The U.S. has appointed a special envoy for Sudan, which is ten months into a civil war that has turned 8 million people into refugees, sending 1.5 million into other countries; closed 80% of the hospitals in the area of the fighting; and prompted torture, rape, and deliberate starvation of civilians, at least 14,600 of whom have been killed. Tom Perriello will, the State Department said, “coordinate the U.S. policy on Sudan and advance our efforts to end the hostilities, secure unhindered humanitarian access, and support the Sudanese people as they seek to fulfill their aspirations for freedom, peace, and justice.”

The North Atlantic Treaty Organization (NATO) is about to expand again. After 19 months of stalling, Hungary’s parliament voted today to approve Sweden as a new member, bringing the number of NATO countries to 32. Hungary’s prime minister Viktor Orbán, who has good relations with Russia’s president Vladimir Putin, has a history of using his country’s veto power over NATO to extract concessions; in exchange for Hungary’s approval, Sweden has agreed to provide it four fighter jets and for Saab to open an artificial intelligence research center in Hungary.

There is also a major piece moving in the Middle East. This morning, the Palestinian Authority’s prime minister Mohammad Shtayyeh and cabinet offered to resign in order to clear the way for a new government. Palestinian Authority president Mahmoud Abbas accepted the resignations but asked the government to stay in place as a caretaker until a new government can be formed.

This is a big deal because it’s part of a larger plan for the Palestinian territories after the war.

Since Hamas attacked Israel on October 7, 2023, the U.S. government has maintained that Israel has a right and a duty to defend itself against Hamas, but that it must operate within international humanitarian law that limits harm to civilians and that it must have a vision for a postwar political process to establish a Palestinian state next to Israel: the two-state solution.

On the first condition, Zack Beauchamp of Vox reported last week that Israel Defense Forces (IDF) permitted far higher civilian casualties after October 7 than it had in previous wars. The result has been the dramatic destruction of lives and Gaza’s infrastructure that have so horrified many Americans that yesterday an active-duty U.S. airman set himself on fire outside the Israeli embassy in Washington, D.C., dying by suicide in protest of civilian deaths in Gaza.

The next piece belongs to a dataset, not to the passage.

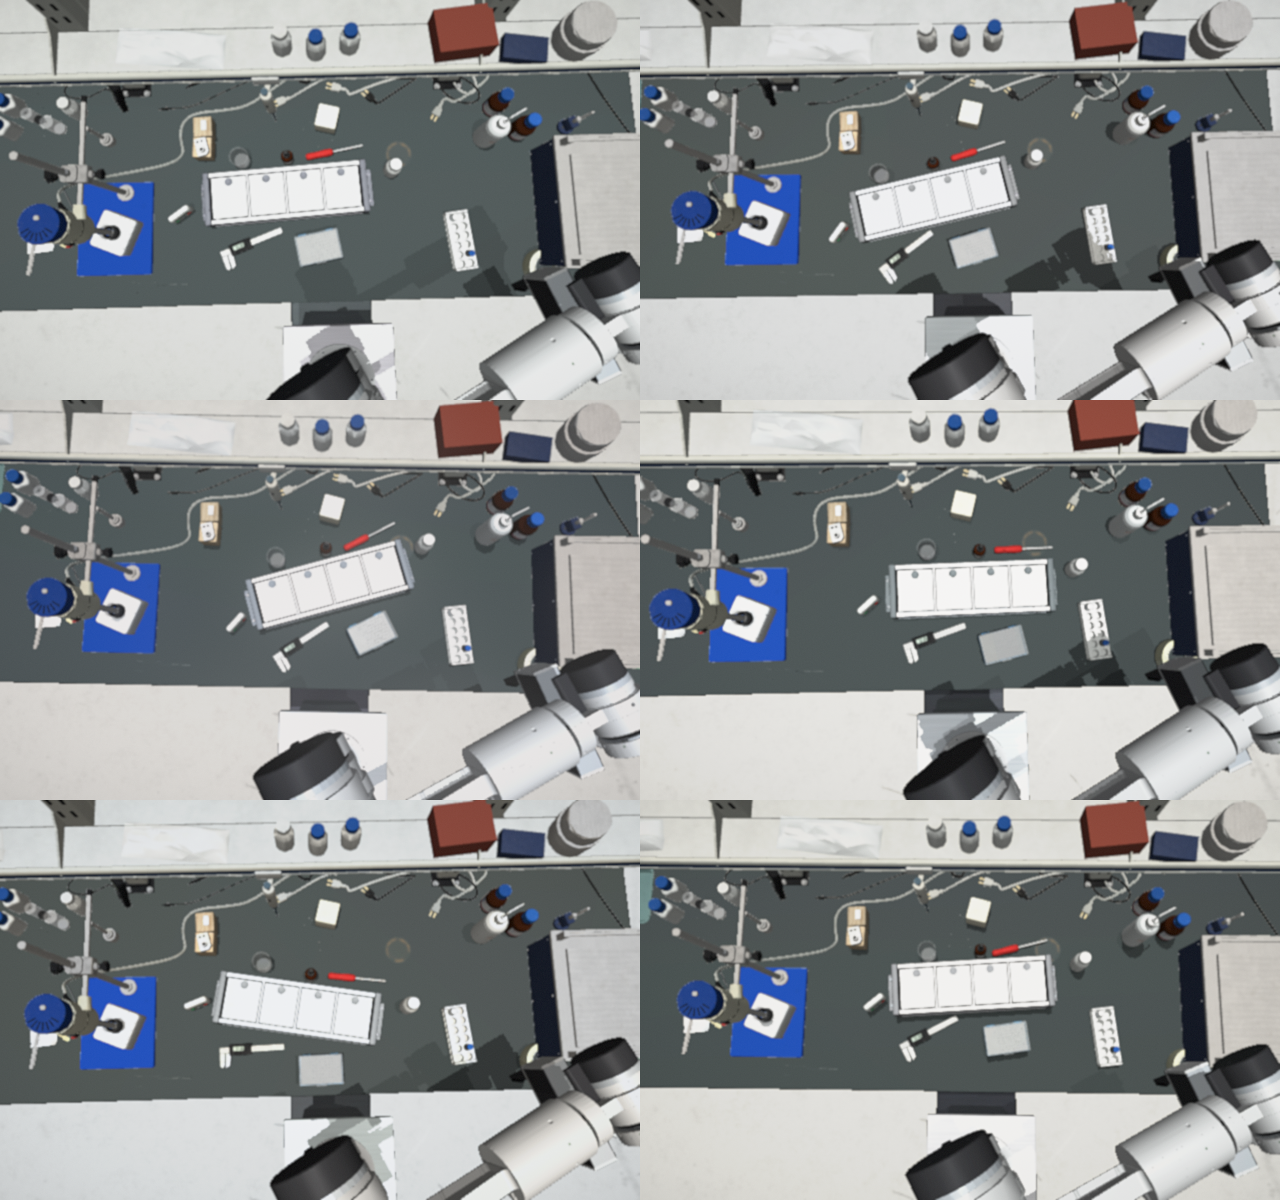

The Biden administration has worked to get aid into Gaza but has stood firm against a permanent ceasefire because it maintained that permitting Hamas to rebuild would leave the conditions for further warfare in place. It has also insisted that Hamas must return all the hostages its militants took on October 7. But in the U.S., the devastation in Gaza has fueled angry opposition to the administration by those who insist that Biden is fueling “genocide” and who demand an immediate cease-fire.

Beauchamp suggests that Israel’s prime minister, Benjamin Netanyahu, has largely ignored the second condition—that Israel must consider a postwar formula—at least in part because of his own legal troubles.

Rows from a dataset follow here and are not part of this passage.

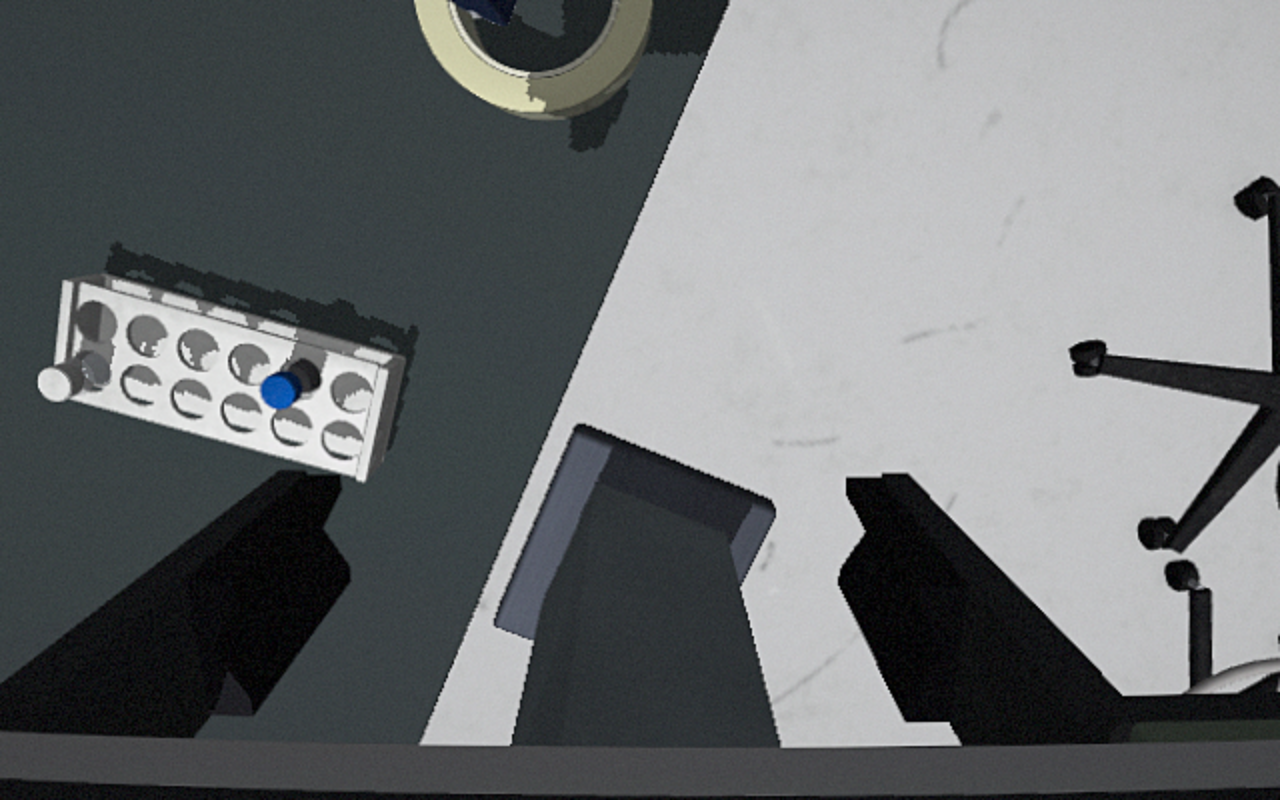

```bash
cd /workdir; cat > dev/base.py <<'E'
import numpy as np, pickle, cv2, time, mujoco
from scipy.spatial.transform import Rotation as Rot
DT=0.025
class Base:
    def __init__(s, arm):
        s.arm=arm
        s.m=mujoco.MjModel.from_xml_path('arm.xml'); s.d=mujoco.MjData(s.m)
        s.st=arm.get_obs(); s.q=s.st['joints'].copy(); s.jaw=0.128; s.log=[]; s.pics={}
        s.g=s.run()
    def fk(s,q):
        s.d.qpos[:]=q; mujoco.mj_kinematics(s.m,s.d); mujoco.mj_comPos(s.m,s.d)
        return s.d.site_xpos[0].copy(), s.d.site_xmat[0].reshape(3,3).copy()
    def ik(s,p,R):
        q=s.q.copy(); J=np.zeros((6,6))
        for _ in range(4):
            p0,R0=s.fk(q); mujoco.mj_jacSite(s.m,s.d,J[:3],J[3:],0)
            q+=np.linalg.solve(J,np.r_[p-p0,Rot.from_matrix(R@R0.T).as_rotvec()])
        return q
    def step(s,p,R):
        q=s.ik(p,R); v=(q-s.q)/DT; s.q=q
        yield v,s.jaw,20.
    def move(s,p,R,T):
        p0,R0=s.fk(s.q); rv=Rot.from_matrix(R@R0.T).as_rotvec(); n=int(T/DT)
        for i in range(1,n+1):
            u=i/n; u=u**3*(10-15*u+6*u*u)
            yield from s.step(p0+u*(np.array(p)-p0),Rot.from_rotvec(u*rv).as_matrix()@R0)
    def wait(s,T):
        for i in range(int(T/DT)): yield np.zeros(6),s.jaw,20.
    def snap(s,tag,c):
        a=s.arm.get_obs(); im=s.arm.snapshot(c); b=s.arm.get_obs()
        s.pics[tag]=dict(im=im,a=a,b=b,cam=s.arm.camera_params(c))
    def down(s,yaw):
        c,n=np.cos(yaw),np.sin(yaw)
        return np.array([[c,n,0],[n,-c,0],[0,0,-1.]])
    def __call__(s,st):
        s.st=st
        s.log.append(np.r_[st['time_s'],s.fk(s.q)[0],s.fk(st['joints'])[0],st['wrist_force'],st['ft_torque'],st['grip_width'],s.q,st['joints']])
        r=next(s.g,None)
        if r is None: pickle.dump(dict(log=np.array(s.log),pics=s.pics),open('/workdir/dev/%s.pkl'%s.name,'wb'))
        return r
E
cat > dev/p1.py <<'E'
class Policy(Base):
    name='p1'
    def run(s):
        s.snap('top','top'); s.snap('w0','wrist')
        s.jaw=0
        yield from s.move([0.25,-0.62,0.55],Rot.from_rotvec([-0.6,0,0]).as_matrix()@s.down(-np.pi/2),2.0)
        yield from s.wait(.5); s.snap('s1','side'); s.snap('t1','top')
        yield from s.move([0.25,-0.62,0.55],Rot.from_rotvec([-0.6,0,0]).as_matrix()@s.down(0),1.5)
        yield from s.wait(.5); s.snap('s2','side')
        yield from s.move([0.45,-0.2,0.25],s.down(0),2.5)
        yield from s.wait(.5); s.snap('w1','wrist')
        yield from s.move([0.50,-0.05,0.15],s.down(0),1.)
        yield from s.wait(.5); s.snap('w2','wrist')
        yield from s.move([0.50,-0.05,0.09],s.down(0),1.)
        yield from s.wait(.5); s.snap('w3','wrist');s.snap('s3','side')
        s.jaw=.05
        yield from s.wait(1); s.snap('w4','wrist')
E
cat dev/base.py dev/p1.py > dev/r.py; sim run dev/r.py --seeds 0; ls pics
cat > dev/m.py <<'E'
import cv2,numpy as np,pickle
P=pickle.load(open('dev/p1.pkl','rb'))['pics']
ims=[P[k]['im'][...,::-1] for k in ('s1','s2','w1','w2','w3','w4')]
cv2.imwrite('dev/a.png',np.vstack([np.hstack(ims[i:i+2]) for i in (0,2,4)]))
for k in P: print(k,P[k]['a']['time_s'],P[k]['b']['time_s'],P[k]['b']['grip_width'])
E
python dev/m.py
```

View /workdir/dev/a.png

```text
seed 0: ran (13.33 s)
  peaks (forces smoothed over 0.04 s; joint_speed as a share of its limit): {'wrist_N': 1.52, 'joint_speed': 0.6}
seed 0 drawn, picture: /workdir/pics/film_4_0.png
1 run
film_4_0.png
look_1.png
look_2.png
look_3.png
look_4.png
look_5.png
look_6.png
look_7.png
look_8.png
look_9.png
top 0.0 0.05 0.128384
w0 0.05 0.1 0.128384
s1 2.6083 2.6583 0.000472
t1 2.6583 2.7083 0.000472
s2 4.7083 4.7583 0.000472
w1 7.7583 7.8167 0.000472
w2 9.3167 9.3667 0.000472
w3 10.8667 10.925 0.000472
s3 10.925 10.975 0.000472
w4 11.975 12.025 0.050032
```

Netanyahu is facing an ongoing corruption trial and apparently counts on staying in office to keep himself out of prison. To stay in office, he must hold his coalition together, and that means bowing to his far-right partners, who want to rebuild Israeli settlements in Gaza and oppose any Palestinian control there. Any plan for a postwar settlement threatens to break his coalition and lead to new elections that Netanhayu would likely lose. Until last week, Netanyahu vowed only “total victory” over Hamas.

But while Netanyahu refused to discuss a postwar plan, leaders in Arab states, as well as the U.S. and the European Union, appeared to see the crisis in Gaza as an opportunity to change the longstanding political dysfunction in the Middle East. For months now, they have been developing plans for a postwar settlement that includes a Palestinian state overseen by a revitalized Palestinian Authority along with security guarantees for Israel backed by normalization of relations between Israel and Saudi Arabia. Arab states have offered billions of dollars to rebuild Gaza so long as neither Hamas nor Israel is in charge of the territory.

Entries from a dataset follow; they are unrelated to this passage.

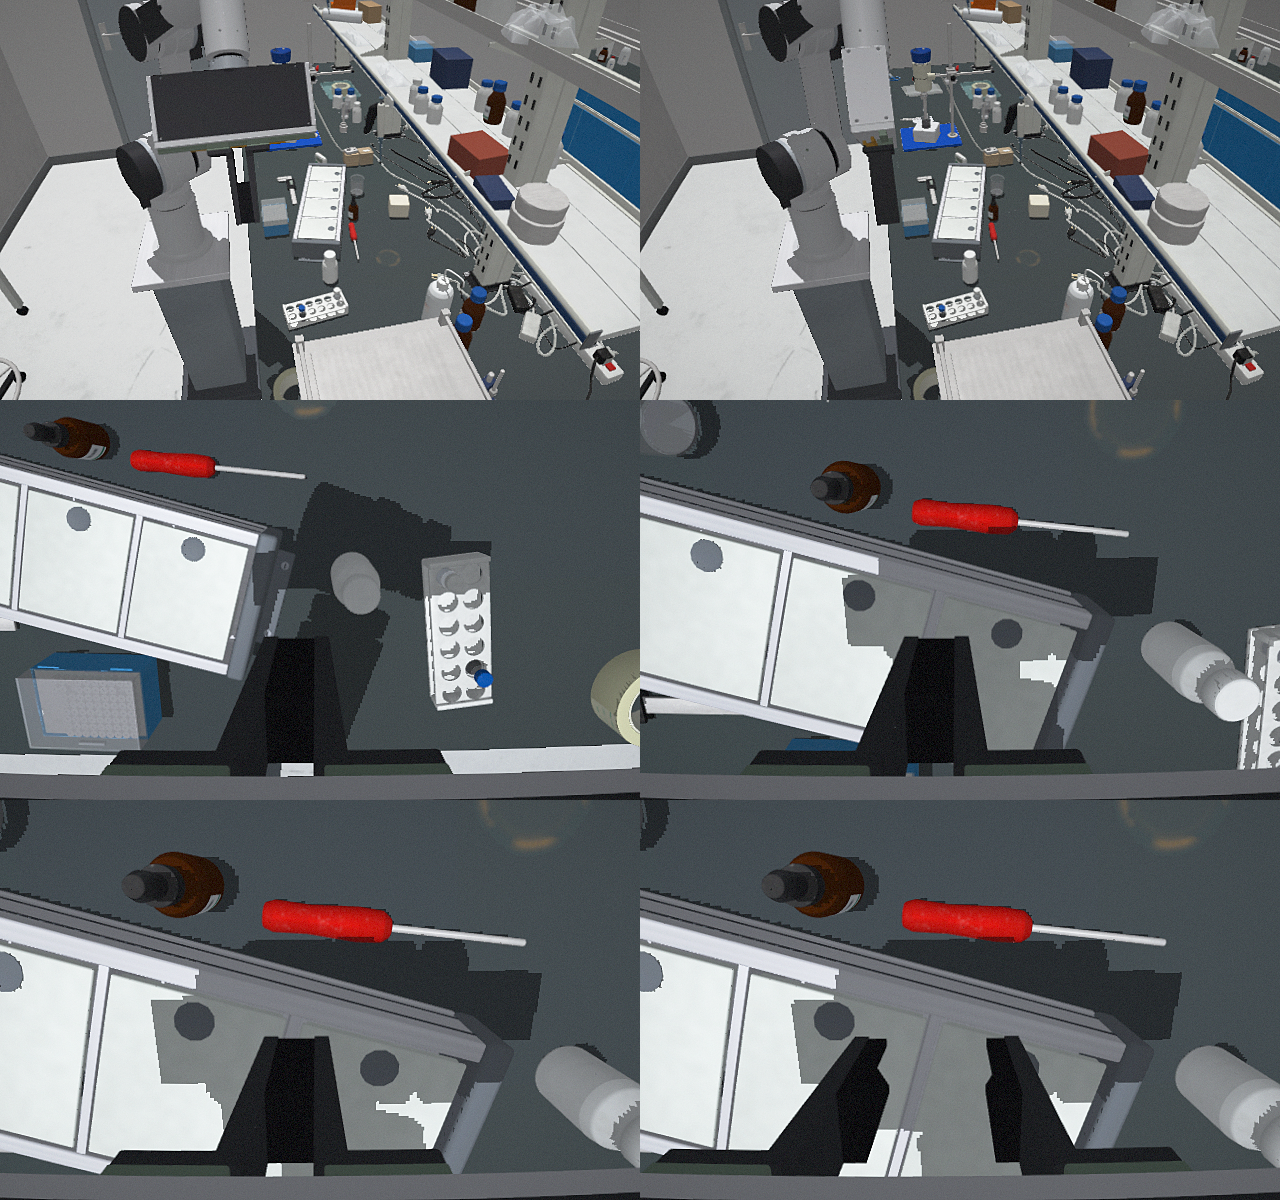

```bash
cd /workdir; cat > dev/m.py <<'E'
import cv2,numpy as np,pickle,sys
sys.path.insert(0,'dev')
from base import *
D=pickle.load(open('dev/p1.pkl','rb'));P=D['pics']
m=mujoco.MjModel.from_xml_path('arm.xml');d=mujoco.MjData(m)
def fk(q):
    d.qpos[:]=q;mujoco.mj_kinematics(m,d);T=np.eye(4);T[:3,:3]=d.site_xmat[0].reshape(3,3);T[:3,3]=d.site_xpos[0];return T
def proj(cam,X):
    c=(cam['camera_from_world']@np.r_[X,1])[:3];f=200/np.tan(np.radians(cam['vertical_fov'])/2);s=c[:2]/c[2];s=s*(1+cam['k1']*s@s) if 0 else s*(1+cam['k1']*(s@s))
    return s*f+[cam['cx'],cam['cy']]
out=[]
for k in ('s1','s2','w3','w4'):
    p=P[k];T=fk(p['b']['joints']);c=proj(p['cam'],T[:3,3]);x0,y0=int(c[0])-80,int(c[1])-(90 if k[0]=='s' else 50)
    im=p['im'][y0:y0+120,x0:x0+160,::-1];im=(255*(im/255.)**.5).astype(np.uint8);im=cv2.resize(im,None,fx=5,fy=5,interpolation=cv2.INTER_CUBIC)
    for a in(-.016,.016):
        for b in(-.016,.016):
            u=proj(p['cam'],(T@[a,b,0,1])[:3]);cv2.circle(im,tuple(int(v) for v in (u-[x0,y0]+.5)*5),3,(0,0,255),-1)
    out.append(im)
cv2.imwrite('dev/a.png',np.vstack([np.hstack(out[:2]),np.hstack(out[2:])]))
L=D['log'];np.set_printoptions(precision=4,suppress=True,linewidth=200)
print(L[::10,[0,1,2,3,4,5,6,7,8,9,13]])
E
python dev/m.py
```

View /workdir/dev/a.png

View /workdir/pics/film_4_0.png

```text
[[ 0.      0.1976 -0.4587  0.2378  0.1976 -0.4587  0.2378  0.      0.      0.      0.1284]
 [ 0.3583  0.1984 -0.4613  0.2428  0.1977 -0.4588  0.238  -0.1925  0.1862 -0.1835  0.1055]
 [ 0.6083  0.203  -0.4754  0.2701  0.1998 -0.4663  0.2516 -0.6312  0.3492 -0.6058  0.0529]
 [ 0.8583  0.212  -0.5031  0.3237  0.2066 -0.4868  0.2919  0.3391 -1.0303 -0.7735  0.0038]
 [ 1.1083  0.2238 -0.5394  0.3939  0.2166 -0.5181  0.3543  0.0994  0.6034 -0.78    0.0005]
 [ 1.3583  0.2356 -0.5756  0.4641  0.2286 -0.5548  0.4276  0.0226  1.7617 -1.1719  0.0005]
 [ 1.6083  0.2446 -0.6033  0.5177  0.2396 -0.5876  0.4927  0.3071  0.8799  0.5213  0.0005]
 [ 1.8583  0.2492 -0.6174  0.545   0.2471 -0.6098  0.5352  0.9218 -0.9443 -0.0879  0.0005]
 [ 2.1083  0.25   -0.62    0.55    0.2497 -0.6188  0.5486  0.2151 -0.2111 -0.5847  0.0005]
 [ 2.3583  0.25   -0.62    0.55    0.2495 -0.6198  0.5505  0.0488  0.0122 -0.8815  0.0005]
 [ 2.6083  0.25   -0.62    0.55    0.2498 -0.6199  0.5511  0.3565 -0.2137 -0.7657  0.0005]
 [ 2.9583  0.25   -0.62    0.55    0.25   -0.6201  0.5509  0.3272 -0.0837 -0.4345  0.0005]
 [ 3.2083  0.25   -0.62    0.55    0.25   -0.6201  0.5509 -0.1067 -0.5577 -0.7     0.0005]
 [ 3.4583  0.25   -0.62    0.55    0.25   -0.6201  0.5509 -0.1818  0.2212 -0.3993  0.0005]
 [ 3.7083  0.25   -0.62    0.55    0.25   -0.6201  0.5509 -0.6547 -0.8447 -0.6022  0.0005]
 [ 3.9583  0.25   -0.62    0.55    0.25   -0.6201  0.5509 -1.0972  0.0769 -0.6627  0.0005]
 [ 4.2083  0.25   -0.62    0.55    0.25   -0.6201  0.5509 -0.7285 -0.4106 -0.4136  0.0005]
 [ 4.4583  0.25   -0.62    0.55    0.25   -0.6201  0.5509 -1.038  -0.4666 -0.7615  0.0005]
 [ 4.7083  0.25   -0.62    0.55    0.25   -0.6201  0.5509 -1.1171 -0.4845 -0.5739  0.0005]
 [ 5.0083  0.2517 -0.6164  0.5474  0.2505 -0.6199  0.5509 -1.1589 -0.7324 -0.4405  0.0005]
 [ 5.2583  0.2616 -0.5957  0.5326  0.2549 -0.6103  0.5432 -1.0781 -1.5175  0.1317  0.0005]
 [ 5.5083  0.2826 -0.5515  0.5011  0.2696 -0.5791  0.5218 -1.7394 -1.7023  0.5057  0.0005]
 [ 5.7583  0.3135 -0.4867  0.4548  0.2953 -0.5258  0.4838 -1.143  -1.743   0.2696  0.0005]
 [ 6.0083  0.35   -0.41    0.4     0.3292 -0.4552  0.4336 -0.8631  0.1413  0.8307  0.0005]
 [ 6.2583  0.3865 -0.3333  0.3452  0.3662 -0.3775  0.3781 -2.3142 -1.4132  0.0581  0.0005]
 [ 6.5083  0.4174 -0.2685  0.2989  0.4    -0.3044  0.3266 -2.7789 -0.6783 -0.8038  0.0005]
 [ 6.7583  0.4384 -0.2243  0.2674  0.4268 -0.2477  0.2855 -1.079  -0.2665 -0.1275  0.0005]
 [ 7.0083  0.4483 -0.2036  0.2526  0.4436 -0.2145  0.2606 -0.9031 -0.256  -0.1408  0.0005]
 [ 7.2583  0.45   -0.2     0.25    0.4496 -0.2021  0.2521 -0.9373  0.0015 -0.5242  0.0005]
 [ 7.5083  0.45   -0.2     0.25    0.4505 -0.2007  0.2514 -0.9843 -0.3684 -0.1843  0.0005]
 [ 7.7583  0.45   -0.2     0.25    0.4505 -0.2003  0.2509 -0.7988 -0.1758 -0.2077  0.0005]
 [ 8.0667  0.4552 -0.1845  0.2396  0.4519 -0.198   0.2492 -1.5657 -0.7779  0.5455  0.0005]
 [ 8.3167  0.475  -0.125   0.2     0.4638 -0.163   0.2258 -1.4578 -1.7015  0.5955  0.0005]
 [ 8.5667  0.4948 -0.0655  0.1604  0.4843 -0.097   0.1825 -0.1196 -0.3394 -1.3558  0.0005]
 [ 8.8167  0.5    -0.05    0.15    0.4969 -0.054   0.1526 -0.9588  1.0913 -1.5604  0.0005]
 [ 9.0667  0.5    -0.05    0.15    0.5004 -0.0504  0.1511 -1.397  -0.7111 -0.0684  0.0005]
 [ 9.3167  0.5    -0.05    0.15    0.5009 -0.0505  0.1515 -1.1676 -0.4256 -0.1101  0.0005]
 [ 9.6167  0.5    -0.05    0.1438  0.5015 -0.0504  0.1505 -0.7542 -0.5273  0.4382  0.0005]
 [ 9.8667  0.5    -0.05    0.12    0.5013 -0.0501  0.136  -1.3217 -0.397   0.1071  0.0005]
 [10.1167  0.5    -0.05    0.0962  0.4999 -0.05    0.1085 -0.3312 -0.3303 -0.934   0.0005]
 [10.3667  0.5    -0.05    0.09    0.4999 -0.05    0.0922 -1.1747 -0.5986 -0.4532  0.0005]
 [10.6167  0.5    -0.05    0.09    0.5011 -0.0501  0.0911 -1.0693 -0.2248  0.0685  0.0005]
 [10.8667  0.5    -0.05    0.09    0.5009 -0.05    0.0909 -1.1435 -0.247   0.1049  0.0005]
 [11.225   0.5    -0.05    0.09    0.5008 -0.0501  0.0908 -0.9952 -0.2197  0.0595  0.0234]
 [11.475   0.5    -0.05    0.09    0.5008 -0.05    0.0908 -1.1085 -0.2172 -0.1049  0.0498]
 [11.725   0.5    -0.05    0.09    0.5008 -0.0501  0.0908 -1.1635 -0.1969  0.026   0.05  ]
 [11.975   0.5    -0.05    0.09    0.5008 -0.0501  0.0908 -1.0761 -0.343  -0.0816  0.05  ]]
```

As Dennis Ross, U.S. Middle East specialist under both Republican George H.W. Bush and Democrat Bill Clinton, noted, for the first time in the long struggle in the modern Middle East, the Gulf Arab states see normalizing ties with Israel as important to their own security and economies. They have refused to get drawn into the conflict, pointing out to Israel their reliance on diplomacy rather than arms to prove that normalization of relations is key to Israeli security.

Such a process required remaking the Palestinian Authority, which administers the West Bank and administered Gaza for a year between the time that Israel withdrew from Gaza in 2005 and Hamas won legislative elections in 2006. In mid-January, according to Barak Ravid of Axios, national security officials from Saudi Arabia, Jordan, Egypt, and the Palestinian Authority met secretly in Riyadh to figure out how to revitalize the Palestinian Authority to enable it to play its role in governing Gaza.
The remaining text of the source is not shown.